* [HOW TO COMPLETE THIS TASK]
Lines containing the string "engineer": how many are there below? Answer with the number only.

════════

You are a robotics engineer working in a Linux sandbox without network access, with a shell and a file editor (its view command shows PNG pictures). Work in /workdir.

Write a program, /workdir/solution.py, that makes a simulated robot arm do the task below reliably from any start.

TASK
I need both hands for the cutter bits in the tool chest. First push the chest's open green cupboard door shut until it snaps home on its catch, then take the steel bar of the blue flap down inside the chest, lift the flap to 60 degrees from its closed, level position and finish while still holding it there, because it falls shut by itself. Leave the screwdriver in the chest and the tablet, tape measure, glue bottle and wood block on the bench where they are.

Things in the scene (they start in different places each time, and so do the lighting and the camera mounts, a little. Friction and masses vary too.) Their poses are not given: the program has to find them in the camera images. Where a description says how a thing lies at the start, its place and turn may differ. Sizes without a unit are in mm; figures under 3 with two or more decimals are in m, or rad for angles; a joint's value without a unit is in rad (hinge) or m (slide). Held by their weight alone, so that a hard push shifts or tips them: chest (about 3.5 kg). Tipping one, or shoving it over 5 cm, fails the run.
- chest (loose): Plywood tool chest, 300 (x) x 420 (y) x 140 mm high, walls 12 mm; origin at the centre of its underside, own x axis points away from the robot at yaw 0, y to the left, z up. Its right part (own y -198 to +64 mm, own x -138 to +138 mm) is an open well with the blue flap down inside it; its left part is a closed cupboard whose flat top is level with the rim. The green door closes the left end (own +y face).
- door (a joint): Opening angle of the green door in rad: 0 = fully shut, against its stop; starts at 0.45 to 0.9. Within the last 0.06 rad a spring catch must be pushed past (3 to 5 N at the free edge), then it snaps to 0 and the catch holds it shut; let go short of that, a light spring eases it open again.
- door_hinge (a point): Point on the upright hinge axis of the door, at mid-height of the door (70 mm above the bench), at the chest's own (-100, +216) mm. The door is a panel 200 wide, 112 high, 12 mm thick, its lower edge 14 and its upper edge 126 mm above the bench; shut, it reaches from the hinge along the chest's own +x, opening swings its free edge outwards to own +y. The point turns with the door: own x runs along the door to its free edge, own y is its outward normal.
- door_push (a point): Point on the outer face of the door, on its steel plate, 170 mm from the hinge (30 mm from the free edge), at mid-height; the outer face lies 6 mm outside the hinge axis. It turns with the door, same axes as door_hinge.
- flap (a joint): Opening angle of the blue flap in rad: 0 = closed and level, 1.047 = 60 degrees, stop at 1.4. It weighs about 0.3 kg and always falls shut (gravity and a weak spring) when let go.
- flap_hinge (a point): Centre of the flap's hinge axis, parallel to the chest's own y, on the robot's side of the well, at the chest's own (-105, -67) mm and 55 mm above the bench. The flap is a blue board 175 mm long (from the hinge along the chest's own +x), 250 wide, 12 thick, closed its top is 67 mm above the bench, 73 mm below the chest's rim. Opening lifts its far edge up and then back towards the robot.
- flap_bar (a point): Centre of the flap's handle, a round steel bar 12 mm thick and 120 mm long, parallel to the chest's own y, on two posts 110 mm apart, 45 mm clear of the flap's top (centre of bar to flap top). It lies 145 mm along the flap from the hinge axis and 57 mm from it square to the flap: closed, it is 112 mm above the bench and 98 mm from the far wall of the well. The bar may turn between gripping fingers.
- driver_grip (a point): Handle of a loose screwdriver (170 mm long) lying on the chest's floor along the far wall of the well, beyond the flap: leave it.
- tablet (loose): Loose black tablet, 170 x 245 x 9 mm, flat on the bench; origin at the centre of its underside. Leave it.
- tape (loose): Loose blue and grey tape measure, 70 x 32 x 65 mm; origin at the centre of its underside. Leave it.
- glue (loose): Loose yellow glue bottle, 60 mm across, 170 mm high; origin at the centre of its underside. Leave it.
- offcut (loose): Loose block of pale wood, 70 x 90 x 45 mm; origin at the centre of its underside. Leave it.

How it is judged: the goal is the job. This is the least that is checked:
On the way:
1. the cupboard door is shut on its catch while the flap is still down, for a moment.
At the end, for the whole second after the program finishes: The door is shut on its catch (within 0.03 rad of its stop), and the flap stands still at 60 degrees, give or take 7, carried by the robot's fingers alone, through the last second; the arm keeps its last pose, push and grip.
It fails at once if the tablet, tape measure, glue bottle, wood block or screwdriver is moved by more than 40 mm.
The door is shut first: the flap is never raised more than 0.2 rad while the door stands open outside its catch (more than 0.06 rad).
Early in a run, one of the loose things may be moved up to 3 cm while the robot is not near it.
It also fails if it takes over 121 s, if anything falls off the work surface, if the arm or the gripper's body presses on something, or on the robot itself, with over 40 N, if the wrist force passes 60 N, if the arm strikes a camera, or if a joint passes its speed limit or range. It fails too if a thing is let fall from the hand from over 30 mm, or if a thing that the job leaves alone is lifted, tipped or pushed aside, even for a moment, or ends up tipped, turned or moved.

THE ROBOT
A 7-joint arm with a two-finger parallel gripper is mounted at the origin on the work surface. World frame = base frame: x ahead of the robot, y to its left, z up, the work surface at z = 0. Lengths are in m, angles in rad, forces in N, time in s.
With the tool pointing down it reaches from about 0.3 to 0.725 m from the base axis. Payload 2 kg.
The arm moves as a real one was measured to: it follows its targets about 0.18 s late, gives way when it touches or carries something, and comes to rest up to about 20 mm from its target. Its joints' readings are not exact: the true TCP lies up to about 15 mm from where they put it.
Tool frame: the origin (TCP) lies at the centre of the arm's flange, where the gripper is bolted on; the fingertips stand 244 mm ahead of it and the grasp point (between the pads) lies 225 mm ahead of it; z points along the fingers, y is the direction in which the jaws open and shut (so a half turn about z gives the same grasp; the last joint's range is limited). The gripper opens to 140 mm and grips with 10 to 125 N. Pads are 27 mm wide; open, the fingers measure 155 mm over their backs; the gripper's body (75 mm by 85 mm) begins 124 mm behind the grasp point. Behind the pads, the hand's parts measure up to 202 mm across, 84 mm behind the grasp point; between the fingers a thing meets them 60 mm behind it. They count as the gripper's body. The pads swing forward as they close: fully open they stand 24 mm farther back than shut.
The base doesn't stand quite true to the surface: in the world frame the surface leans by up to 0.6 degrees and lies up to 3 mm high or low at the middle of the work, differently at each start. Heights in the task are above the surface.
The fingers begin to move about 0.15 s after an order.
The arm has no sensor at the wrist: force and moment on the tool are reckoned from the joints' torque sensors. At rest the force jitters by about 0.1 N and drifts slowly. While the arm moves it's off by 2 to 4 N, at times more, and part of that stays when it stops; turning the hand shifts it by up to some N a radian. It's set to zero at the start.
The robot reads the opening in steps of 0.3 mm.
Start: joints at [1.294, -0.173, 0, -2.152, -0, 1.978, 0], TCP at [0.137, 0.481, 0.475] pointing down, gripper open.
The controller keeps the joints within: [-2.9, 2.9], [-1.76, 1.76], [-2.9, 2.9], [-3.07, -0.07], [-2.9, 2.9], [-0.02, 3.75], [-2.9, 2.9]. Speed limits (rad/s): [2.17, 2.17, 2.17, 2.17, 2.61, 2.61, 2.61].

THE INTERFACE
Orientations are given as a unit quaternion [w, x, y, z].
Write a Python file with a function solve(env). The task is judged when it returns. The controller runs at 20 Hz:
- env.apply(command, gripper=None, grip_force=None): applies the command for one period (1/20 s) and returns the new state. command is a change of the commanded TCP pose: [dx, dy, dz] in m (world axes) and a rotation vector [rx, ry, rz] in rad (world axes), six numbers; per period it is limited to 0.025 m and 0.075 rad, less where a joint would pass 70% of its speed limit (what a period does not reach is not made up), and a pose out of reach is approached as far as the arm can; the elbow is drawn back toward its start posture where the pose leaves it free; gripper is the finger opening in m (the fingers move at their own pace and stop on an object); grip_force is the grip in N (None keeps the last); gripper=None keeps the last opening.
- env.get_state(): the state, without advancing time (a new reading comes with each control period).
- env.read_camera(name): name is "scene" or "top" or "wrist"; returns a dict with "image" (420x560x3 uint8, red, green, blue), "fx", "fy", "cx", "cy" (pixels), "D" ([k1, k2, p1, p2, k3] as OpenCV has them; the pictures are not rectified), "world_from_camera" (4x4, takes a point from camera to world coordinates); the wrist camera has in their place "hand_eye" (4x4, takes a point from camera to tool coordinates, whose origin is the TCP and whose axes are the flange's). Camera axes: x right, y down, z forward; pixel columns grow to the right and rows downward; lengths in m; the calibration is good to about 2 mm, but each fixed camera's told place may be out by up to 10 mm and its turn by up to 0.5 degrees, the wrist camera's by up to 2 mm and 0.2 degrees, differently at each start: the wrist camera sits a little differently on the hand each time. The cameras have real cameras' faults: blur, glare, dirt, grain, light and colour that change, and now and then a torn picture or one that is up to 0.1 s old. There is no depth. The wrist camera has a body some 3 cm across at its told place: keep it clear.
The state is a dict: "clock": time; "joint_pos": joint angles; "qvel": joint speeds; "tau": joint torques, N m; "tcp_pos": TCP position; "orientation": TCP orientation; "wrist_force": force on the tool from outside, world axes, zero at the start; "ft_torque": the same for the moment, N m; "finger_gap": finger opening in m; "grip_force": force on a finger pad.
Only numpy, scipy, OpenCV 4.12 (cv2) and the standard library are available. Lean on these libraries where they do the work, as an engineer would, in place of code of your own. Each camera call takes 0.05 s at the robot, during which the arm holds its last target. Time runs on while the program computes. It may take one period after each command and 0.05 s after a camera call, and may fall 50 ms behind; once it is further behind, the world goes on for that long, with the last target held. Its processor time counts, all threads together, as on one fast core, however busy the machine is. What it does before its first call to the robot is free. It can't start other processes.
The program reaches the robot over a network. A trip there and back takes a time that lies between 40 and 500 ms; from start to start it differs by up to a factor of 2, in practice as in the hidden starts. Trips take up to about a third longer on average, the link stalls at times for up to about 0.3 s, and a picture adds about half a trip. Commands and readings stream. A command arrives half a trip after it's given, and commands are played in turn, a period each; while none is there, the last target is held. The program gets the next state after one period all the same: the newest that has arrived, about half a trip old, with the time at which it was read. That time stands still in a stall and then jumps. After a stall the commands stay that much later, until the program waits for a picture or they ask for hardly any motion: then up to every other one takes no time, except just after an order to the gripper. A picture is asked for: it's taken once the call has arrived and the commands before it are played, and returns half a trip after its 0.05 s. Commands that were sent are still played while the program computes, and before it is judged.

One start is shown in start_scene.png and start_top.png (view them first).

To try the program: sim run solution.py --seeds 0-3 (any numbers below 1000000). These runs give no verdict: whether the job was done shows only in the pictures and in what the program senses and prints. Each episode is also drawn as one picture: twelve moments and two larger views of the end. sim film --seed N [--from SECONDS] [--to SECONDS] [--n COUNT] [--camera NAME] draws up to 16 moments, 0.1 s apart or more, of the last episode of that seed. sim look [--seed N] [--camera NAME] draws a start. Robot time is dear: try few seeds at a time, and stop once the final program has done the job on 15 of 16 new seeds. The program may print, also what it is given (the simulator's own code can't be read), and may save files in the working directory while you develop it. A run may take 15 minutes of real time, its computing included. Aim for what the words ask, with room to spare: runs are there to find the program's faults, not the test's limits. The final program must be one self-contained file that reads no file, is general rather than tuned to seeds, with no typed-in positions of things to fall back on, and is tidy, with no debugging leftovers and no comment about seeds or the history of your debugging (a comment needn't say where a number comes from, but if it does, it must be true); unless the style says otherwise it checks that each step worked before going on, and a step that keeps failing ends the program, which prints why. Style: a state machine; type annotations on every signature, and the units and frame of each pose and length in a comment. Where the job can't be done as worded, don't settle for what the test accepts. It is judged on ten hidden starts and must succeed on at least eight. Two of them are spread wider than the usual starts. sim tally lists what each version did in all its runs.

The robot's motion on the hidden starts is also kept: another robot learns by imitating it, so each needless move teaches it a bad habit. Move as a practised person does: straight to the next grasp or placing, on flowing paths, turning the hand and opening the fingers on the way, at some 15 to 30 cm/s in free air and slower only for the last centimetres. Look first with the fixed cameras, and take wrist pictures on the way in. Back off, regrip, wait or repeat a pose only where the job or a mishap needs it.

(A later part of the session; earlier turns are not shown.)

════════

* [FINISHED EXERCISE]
2